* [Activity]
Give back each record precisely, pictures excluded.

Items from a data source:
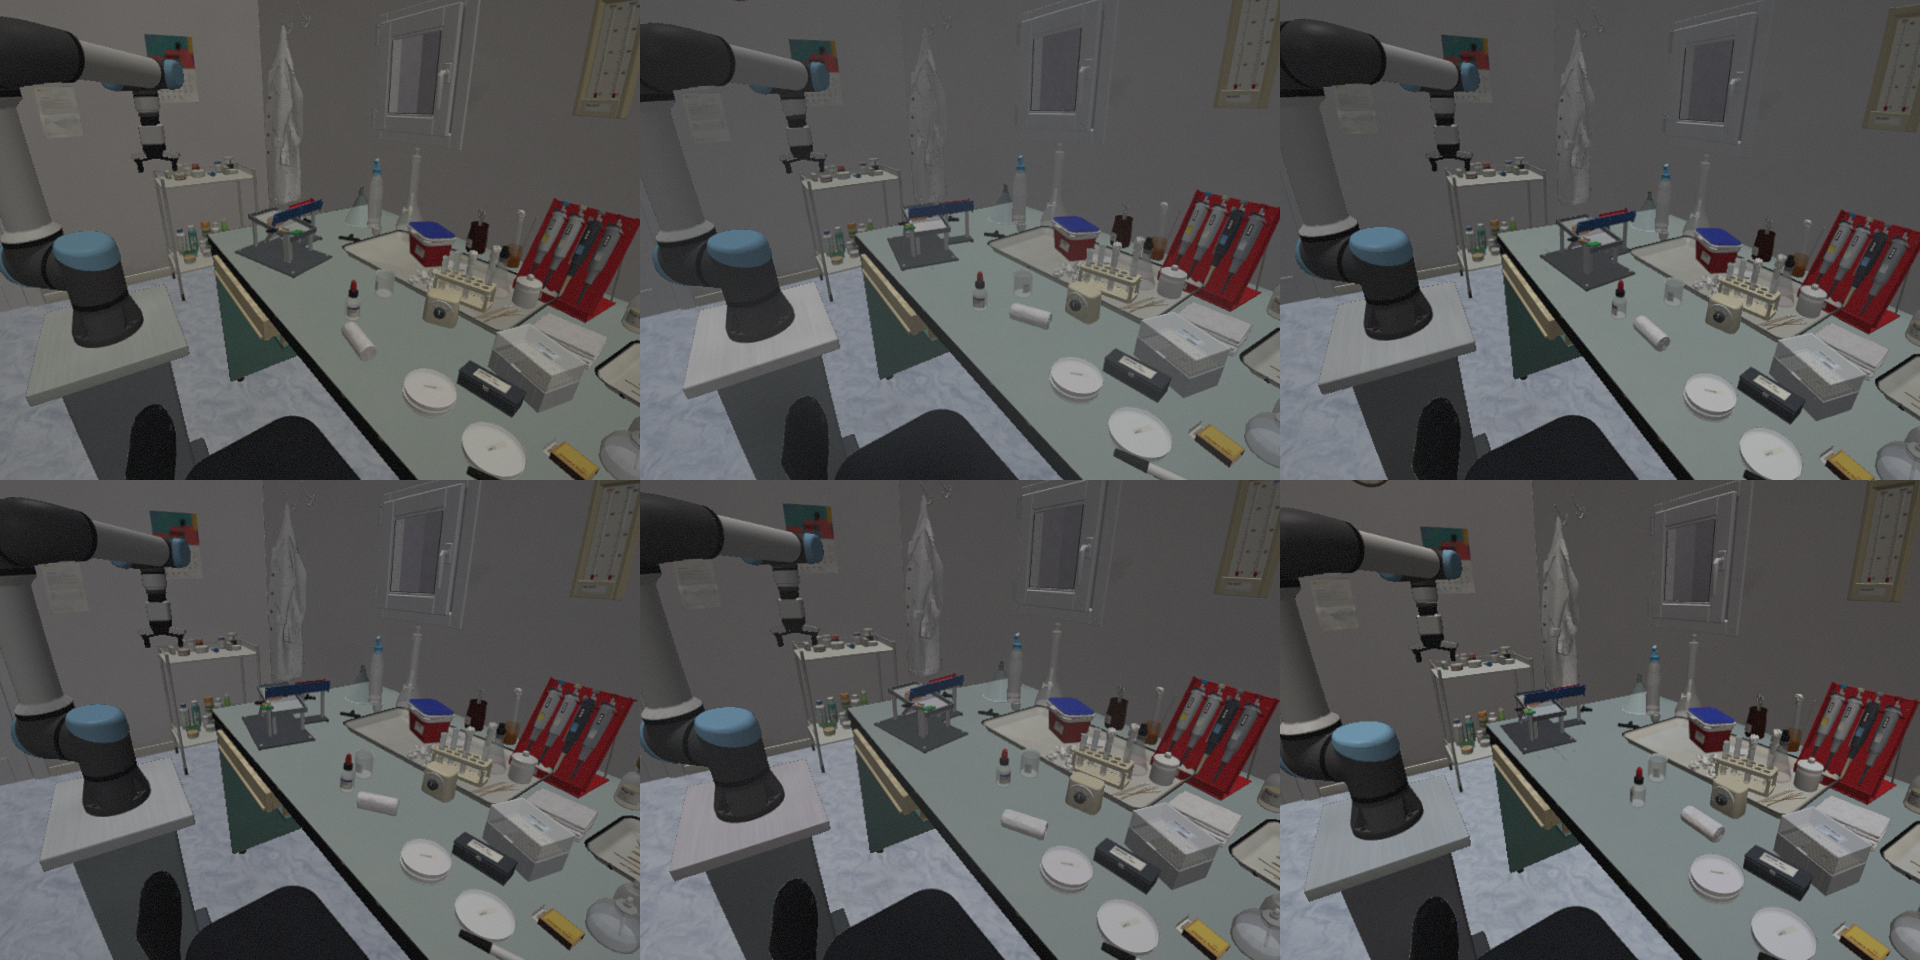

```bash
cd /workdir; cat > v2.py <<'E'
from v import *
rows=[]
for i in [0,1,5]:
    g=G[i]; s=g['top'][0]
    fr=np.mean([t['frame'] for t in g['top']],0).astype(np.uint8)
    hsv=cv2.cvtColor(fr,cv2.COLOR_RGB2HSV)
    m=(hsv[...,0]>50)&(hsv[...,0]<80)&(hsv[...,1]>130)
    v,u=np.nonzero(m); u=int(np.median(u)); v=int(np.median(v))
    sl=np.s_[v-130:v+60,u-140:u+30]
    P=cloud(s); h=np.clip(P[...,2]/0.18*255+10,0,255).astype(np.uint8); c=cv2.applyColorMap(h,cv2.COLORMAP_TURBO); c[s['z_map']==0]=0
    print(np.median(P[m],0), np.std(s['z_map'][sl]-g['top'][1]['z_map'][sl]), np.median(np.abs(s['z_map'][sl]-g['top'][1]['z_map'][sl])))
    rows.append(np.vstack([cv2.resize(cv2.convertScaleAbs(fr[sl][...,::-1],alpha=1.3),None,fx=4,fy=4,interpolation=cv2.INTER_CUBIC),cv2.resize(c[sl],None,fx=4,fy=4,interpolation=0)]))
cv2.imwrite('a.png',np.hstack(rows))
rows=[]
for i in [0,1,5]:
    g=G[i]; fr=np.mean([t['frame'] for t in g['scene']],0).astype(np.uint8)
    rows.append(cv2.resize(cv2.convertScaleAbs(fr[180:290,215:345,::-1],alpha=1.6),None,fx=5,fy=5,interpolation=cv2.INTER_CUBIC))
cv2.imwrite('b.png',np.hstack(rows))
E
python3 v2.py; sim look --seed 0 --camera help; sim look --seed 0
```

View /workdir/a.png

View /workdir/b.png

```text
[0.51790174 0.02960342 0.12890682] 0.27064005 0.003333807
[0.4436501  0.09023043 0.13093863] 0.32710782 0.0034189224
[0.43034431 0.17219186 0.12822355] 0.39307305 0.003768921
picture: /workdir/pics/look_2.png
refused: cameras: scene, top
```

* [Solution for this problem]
```bash
cd /workdir; cat > v2.py <<'E'
from v import *
rows=[]
for i in [0,1,5]:
    g=G[i]; s=g['top'][0]
    fr=np.mean([t['frame'] for t in g['top']],0).astype(np.uint8)
    hsv=cv2.cvtColor(fr,cv2.COLOR_RGB2HSV)
    m=(hsv[...,0]>50)&(hsv[...,0]<80)&(hsv[...,1]>130)
    v,u=np.nonzero(m); u=int(np.median(u)); v=int(np.median(v))
    sl=np.s_[v-130:v+60,u-140:u+30]
    P=cloud(s); h=np.clip(P[...,2]/0.18*255+10,0,255).astype(np.uint8); c=cv2.applyColorMap(h,cv2.COLORMAP_TURBO); c[s['z_map']==0]=0
    print(np.median(P[m],0), np.std(s['z_map'][sl]-g['top'][1]['z_map'][sl]), np.median(np.abs(s['z_map'][sl]-g['top'][1]['z_map'][sl])))
    rows.append(np.vstack([cv2.resize(cv2.convertScaleAbs(fr[sl][...,::-1],alpha=1.3),None,fx=4,fy=4,interpolation=cv2.INTER_CUBIC),cv2.resize(c[sl],None,fx=4,fy=4,interpolation=0)]))
cv2.imwrite('a.png',np.hstack(rows))
rows=[]
for i in [0,1,5]:
    g=G[i]; fr=np.mean([t['frame'] for t in g['scene']],0).astype(np.uint8)
    rows.append(cv2.resize(cv2.convertScaleAbs(fr[180:290,215:345,::-1],alpha=1.6),None,fx=5,fy=5,interpolation=cv2.INTER_CUBIC))
cv2.imwrite('b.png',np.hstack(rows))
E
python3 v2.py; sim look --seed 0 --camera help; sim look --seed 0
```

View /workdir/a.png

View /workdir/b.png

```text
[0.51790174 0.02960342 0.12890682] 0.27064005 0.003333807
[0.4436501  0.09023043 0.13093863] 0.32710782 0.0034189224
[0.43034431 0.17219186 0.12822355] 0.39307305 0.003768921
picture: /workdir/pics/look_2.png
refused: cameras: scene, top
```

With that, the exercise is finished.